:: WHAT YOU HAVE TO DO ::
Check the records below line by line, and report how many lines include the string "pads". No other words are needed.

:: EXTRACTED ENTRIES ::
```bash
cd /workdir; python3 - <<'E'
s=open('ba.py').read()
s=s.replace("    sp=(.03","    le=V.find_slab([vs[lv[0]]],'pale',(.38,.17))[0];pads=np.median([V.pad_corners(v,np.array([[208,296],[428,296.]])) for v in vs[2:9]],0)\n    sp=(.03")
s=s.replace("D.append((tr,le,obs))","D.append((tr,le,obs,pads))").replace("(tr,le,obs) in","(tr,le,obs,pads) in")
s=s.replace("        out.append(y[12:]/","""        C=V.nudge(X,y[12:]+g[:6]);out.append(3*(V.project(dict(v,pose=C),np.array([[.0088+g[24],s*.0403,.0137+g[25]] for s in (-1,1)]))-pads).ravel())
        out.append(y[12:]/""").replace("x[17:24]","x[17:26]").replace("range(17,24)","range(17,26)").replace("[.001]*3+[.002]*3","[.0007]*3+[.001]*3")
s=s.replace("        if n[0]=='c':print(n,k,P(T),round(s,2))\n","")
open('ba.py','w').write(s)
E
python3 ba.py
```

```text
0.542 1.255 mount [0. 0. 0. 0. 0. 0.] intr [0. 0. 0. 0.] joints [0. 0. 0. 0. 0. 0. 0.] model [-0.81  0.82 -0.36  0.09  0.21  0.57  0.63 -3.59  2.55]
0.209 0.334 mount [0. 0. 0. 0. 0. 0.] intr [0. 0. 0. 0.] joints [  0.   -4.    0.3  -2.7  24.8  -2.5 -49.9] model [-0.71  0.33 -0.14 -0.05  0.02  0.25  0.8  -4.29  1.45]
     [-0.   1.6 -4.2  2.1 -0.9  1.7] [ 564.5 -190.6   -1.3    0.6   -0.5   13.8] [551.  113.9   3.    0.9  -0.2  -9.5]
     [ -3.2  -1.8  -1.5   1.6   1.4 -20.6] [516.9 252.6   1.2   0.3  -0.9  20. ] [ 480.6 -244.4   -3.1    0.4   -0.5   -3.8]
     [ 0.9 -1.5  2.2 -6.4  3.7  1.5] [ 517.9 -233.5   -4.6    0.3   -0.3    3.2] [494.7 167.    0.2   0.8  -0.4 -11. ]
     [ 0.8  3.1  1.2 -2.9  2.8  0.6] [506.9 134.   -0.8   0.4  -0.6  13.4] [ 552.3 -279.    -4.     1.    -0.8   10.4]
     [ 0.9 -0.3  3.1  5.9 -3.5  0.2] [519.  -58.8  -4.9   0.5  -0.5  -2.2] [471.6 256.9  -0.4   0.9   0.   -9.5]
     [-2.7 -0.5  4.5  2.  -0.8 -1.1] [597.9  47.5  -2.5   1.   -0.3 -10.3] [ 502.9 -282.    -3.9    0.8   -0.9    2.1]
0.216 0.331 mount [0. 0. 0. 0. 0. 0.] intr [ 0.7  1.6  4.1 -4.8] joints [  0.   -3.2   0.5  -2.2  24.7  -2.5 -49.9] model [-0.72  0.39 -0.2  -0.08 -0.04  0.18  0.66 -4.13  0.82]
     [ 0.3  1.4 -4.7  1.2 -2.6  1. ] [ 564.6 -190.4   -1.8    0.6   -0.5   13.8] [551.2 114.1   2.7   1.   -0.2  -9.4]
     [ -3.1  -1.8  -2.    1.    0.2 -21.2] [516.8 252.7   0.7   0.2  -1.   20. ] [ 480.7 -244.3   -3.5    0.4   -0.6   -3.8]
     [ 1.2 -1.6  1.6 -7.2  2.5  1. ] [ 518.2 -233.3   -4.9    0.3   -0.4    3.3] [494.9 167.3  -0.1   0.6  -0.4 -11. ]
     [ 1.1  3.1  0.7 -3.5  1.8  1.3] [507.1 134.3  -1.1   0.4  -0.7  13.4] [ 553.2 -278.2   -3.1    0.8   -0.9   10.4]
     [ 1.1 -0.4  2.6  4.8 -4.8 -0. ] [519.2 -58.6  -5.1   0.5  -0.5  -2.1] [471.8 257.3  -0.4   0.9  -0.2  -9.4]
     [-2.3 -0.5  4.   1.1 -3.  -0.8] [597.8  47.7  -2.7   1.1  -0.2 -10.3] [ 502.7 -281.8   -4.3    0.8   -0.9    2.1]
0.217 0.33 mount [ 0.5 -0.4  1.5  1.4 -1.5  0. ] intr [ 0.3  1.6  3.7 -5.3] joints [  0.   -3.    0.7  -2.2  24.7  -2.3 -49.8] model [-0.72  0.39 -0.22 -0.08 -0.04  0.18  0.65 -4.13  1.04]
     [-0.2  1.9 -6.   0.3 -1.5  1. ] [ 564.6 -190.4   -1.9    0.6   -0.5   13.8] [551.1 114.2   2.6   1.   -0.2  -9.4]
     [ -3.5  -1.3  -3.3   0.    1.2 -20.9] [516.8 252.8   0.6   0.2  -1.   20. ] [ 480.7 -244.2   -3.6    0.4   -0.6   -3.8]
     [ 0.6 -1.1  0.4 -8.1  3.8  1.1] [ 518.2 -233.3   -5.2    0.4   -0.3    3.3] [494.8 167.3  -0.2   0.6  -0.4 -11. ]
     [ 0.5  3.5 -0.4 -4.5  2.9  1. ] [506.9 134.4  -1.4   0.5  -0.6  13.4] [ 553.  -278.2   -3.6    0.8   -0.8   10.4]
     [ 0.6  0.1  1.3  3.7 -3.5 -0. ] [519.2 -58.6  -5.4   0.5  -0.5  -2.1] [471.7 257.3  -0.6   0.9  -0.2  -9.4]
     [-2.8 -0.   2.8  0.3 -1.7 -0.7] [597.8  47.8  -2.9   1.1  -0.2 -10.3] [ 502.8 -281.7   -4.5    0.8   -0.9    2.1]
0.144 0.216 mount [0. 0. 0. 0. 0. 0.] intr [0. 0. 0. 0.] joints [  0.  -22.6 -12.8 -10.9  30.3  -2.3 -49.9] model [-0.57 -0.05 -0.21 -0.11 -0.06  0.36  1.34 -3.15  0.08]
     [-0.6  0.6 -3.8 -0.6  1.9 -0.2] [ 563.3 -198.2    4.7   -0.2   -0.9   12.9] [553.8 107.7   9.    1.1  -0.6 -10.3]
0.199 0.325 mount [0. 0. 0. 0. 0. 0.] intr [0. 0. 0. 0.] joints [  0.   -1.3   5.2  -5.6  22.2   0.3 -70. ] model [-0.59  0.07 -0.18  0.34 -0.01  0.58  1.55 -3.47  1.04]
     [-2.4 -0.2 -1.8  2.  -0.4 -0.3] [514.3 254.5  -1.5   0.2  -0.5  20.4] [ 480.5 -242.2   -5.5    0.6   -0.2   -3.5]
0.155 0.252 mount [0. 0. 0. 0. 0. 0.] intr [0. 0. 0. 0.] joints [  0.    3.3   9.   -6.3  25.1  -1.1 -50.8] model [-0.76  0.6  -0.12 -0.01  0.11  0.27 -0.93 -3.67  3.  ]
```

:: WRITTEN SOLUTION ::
3